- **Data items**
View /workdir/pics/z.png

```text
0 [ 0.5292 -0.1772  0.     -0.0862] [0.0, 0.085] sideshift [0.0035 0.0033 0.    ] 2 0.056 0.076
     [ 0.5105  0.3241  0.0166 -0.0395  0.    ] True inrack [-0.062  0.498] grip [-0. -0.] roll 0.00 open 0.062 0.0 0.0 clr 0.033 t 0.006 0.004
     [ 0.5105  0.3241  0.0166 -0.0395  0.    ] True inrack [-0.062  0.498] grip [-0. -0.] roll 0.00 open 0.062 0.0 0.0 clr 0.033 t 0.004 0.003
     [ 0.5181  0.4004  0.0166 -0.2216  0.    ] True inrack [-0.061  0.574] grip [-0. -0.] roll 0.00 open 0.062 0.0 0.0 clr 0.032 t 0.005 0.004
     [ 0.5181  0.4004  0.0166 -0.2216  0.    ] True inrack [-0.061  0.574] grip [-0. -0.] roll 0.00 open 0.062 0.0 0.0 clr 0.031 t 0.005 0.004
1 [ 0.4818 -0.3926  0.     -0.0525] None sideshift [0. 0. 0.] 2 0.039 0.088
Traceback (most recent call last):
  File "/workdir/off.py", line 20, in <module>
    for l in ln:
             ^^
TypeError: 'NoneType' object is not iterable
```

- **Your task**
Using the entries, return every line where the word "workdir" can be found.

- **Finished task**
View /workdir/pics/z.png
  File "/workdir/off.py", line 20, in <module>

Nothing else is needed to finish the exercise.